US 12,223,012 B2
Machine learning variable selection and root cause discovery by cumulative prediction
Richard Burch, McKinney, TX (US); Qing Zhu, Rowlett, TX (US); Jonathan Holt, Sachse, TX (US); and Tomonori Honda, Santa Clara, CA (US)
Assigned to PDF Solutions, Inc., Santa Clara, CA (US)
Filed by PDF Solutions, Inc., Santa Clara, CA (US)
Filed on Oct. 16, 2020, as Appl. No. 17/072,830.
Claims priority of provisional application 62/916,171, filed on Oct. 16, 2019.
Prior Publication US 2021/0117861 A1, Apr. 22, 2021
Int. Cl. G06N 20/00 (2019.01); G06F 17/18 (2006.01); G06F 18/2113 (2023.01); G06N 5/04 (2023.01)

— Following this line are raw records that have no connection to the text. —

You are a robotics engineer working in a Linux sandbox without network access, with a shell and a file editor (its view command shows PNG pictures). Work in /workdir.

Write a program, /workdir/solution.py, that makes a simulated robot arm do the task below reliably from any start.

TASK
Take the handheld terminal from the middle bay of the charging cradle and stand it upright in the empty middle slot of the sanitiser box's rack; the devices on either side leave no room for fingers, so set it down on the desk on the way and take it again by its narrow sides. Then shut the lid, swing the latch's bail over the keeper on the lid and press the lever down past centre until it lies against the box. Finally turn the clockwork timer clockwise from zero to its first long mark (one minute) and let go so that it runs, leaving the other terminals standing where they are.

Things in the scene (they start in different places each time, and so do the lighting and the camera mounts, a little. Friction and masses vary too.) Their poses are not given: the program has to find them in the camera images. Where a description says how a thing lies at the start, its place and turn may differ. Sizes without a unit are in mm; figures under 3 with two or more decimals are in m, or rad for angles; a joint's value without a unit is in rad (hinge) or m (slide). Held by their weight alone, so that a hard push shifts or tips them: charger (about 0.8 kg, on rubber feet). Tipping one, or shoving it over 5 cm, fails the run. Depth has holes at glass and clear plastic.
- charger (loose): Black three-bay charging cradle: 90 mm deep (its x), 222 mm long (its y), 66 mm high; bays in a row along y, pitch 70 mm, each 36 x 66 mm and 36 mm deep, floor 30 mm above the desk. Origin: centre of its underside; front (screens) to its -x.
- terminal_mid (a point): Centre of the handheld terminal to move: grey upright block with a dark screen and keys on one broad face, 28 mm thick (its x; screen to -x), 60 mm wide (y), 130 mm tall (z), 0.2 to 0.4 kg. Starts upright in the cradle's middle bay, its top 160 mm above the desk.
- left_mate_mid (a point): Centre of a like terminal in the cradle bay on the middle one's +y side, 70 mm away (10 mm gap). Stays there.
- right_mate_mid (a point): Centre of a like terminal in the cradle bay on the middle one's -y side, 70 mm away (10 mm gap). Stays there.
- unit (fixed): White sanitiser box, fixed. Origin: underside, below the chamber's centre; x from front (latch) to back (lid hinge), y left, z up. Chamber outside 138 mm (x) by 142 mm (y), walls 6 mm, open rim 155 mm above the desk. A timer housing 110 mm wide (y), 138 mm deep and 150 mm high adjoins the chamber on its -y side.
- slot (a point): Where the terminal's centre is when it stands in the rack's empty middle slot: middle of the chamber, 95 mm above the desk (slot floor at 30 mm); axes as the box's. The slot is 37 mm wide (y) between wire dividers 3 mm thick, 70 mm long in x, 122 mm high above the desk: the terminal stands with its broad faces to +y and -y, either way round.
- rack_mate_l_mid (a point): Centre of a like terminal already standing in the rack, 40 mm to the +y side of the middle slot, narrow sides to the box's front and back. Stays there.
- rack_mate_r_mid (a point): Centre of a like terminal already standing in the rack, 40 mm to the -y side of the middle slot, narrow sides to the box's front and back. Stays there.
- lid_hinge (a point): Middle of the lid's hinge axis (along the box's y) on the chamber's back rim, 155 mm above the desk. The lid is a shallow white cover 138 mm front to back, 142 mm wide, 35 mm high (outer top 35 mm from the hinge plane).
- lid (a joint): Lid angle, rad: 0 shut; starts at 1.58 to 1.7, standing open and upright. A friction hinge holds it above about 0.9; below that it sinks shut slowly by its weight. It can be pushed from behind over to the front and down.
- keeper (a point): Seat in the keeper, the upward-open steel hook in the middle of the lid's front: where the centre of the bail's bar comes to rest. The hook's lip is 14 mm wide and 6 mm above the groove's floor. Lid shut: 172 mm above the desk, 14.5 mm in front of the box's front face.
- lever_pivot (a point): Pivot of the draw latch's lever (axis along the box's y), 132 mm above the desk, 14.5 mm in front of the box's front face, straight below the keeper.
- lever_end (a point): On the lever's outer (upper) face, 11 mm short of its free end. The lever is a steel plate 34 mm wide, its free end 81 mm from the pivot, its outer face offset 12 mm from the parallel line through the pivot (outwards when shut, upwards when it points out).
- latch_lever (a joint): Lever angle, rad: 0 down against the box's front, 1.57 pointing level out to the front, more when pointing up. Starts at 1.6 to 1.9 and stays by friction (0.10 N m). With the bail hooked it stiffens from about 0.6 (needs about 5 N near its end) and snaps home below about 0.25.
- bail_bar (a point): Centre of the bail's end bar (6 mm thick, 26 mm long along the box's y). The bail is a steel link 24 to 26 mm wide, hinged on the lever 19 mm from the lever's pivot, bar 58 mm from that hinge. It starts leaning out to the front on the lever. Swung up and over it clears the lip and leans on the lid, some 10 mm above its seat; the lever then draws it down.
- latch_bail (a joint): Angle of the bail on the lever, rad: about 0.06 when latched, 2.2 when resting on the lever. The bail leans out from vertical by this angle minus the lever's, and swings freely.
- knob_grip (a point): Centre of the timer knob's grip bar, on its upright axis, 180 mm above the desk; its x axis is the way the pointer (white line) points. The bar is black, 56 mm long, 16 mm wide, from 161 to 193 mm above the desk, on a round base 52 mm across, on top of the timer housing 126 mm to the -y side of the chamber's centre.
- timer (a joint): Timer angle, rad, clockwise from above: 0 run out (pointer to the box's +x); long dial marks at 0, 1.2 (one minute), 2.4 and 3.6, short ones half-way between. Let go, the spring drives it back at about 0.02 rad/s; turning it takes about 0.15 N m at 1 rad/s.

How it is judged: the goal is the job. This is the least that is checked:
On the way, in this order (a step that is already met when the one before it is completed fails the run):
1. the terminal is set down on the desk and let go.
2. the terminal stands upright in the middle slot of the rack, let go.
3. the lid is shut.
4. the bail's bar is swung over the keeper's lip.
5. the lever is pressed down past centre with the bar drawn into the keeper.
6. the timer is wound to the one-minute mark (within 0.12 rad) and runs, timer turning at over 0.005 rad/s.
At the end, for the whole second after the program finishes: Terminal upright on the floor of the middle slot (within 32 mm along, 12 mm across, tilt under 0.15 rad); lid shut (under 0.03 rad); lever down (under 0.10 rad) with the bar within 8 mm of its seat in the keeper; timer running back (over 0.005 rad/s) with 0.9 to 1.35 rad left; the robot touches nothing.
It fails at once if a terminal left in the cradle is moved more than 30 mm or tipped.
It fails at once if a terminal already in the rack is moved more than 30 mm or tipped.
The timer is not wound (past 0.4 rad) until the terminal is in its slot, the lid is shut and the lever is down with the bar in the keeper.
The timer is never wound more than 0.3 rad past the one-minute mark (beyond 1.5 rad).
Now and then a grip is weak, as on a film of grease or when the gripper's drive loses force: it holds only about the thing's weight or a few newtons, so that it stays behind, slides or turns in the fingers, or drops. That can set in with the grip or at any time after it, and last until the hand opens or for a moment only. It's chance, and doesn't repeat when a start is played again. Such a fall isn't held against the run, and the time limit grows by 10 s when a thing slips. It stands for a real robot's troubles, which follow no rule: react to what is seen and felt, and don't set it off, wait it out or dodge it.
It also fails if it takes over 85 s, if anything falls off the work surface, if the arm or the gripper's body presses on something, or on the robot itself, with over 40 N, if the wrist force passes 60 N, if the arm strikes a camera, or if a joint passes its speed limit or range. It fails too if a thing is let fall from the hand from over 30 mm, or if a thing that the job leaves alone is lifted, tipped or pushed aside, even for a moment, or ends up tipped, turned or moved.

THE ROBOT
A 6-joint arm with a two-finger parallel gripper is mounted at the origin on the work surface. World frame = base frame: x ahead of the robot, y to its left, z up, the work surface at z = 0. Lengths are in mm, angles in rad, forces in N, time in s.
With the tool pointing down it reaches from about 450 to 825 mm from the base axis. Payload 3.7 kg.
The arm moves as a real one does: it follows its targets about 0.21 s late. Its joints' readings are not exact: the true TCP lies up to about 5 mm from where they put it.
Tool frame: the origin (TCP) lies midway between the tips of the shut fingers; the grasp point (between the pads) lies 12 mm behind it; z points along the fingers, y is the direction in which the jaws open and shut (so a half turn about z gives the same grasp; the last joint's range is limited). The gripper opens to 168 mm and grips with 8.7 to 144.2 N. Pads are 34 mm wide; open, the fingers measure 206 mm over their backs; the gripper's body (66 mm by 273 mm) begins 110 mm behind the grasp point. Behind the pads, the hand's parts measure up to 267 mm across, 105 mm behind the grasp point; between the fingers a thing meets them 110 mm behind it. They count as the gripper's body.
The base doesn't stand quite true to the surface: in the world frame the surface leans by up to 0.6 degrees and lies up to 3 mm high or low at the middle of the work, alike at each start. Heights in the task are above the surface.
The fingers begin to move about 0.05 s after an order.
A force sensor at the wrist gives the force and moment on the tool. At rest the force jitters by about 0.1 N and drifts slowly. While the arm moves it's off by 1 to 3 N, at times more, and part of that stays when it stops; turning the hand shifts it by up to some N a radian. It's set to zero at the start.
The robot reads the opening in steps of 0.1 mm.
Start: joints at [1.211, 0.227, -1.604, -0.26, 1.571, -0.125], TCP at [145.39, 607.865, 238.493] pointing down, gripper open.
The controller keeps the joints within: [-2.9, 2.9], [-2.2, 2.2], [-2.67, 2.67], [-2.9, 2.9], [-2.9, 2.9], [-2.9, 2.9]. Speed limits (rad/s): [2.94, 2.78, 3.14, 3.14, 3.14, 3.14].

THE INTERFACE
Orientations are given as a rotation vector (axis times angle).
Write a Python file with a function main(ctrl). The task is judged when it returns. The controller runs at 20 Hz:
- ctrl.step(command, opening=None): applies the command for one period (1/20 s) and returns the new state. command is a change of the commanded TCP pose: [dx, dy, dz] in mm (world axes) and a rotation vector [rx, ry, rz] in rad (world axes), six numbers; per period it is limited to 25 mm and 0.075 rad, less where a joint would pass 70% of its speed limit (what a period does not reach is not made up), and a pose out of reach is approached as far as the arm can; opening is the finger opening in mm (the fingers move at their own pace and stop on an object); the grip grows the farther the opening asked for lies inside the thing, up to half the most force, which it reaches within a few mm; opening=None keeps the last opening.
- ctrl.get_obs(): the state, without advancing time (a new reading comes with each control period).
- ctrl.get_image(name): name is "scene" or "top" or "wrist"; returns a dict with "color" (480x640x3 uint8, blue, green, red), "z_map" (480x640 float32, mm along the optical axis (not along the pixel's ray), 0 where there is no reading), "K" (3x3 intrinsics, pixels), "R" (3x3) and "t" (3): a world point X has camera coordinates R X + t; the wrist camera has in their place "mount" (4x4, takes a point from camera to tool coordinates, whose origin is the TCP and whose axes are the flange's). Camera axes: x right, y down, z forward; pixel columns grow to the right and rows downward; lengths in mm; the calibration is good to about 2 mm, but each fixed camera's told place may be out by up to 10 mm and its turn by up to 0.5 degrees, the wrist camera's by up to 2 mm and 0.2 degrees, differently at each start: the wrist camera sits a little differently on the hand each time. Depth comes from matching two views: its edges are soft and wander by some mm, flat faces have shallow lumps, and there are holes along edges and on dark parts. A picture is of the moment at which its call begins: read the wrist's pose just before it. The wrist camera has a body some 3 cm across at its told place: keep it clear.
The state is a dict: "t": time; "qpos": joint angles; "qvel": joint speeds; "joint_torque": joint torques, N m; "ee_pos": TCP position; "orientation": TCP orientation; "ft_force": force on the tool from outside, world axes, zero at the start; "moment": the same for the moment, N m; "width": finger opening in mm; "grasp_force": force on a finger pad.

CPC G06F 18/2113 (2023.01) [G06F 17/18 (2013.01); G06N 5/04 (2013.01); G06N 20/00 (2019.01)] 6 Claims
OG exemplary drawing
 
1. A computer-implemented method for predicting yield for semiconductor devices in a semiconductor process, wherein a plurality of process parameters are associated with the yield of semiconductor devices, comprising:
configuring and training a machine learning model to predict yield based on an input data set having a selected plurality of the process parameters;
selecting a first parameter of the plurality of process parameters for the input data set, providing the input data set to the machine learning model, predicting yield based on the input data set, and determining a first r-squared value for a first prediction by the machine learning model based on the input data set;
selecting a second parameter of the plurality of process parameters and adding the second parameter to the input data set, providing the input data set to the machine learning model, predicting yield based on the input data set, and determining a second r-squared value for a second prediction by the machine learning model based on the input data set;
repeating a step of selecting an additional parameter of the plurality of process parameters, adding the additional parameter to the input data set, providing the input data set to the machine learning model, predicting yield based on the input data set, and determining an additional r-squared value for another prediction by the machine learning model based on the input data set;
accumulating all determined r-squared values until the accumulation increases by less than a threshold value;
ranking the plurality of selected parameters on the basis of respective r-squared values; and
identifying as inputs to include or exclude from the machine learning model on the basis of the ranking of selected parameters.